Description: Select features from a given data set based upon a specified measure of feature quality. Usually you will also want to set the threshold for the measure you select using the -fthreshold option.
Usage: gist-fselect [options] <labels> <primary> <secondary>
Input:
- <labels> - a multi-column, tab-delimited file of classification labels. This file must contain exactly the same number of lines as the training data file. The first column contains labels, which must appear in the same order as in the primary data file (though this is not checked for by the program). The second and subsequent columns contain binary classifications for each label (1 for positive examples, -1 or 0 for negatives). The classification column used from this file is the first one by default; subsequent columns can be used by invoking the -useclassnumber option described below.
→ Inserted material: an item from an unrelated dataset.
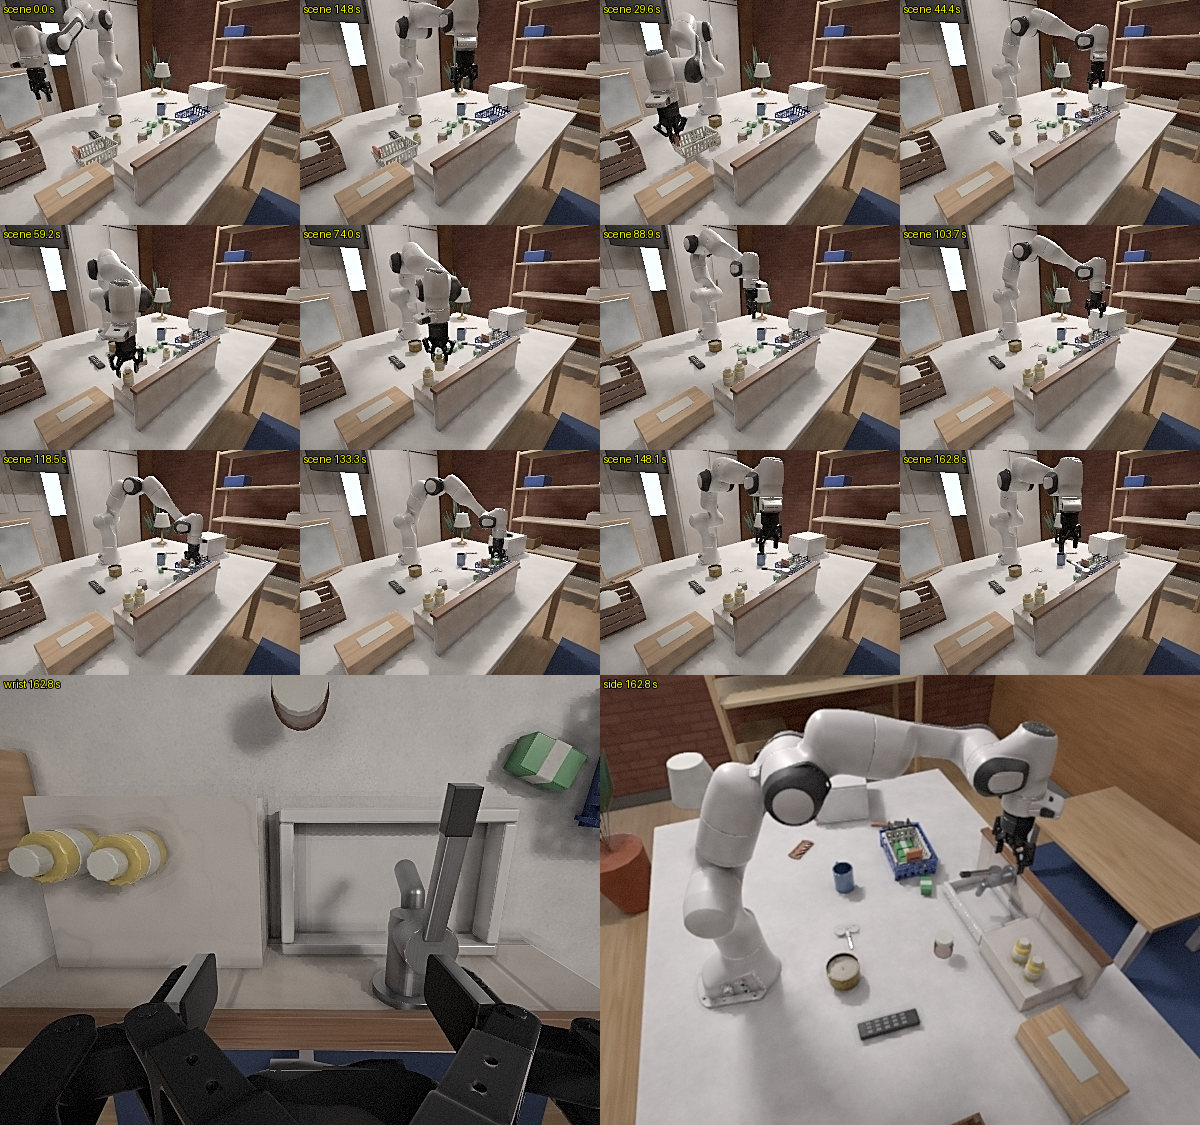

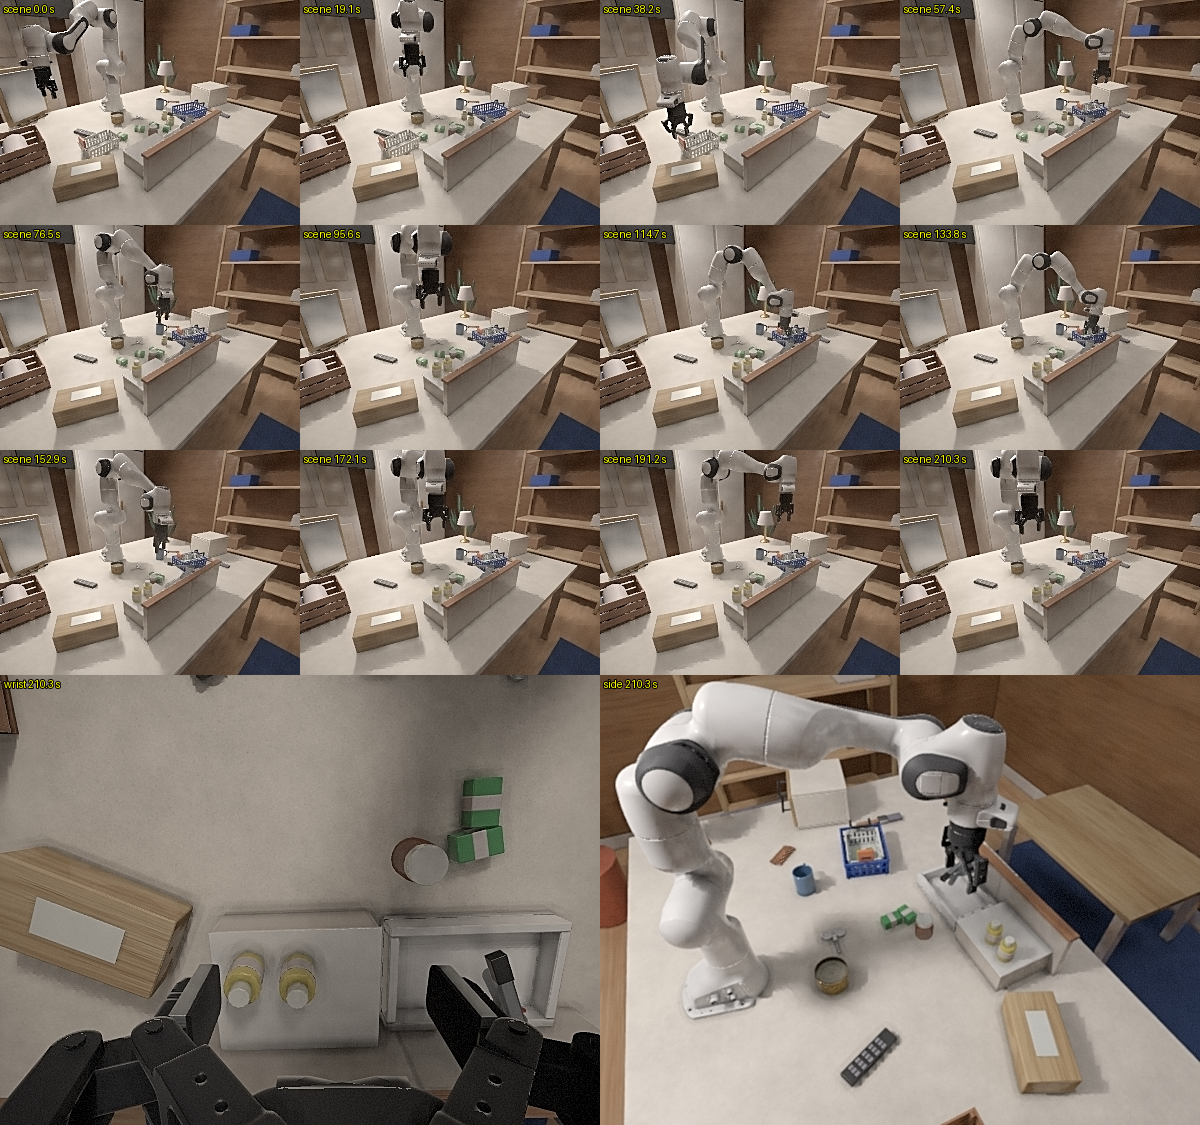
- <primary> - a tab-delimited matrix file containing strings in the first row and column, and floating point values in the rest of the matrix. Each row in the primary data file corresponds to one row in the label file.
- <secondary> - similar to <primary>. The two files must have the same number of features but may have different numbers of rows.
Output: Chooses a subset of features from the primary data matrix using a given quality metric. Writes to standard output a version of the secondary data matrix in which low-quality columns have been removed.
Options:
- -metric fisher|ttest|welch|mannwhitney|sam|tnom - Specify the metric used to evaluate individual features.
By default, features are scored using the Fisher criterion score.
- The Fisher criterion score is (m1 - m2)2 / (v1 + v2), where mi and vi are the mean and variance of the given feature in class i.
- The standard t-test is |m1 - m2| / sqrt((v/n1) + (v/n2)), where ni is the number of examples in class i, and v is the pooled variance across both classes. The score is reported as a negative log10 p-value.
- Welch's approximate t-test is |m1 - m2| / sqrt((v1/n1) + (v2/n2)). The score is reported as a negative log10 p-value.
- The Mann-Whitney test is a nonparametric test. The Student's t-test is used to break ties. The score is reported as a negative log10 p-value.
- The SAM metric is adapted from the "Signficance analysis of microarrays" method developed by Tusher et al (Proc Natl Acad Sci U S A 2001 Apr 24;98(9):5116-21). SAM uses the calculation method described in detail in the SAM user manual (Chu et al.). Our implementation of SAM is currently only partial, in that it only calculates the raw statistic for ranking genes, without calculation of error rates at particular score cutoffs.
- The threshold number of misclassifications (tnom) method is adapted from "Tissue Classification of Gene Expression Profiles" (Ben-dor et al., Journal of Computational Biology 7 pp 559-583 (200)). It is a nonparametric method based on "decision stumps". Our implementation of tnom is currently only partial in that only raw scores, not p-values, are calculated. This provides a ranking of the genes but cannot be used to determine error rates.
- -scores <file> - Write to the given file a two-column matrix containing the computed quality scores for each feature. The score is the Fisher score or the negative log10 of the t-test p-value.
- -useclassnumber <value> - If the class file contains multiple classes, use the class indicated by this number. The first column of class labels is column 1. If this option is omitted, the first column of classifications is used.
- -threshtype percent|number|value - Select different means of setting the feature selection threshold. The "percent" option chooses the top n% of the features. The "number" option chooses the top n features. The "value" option chooses features that score above n. The default setting is "percent".
- -fthreshold <value> - Set the threshold for feature selection. The default setting depends upon the threshold type: for "percent" and "number", the default is 10; for "value" it is 1.
- -rdb - Allow the program to read and create RDB formatted files, which contain an additional format line after the first line of text.
- -verbose 1|2|3|4|5 - Set the verbosity level of the output to stderr. The default level is 2.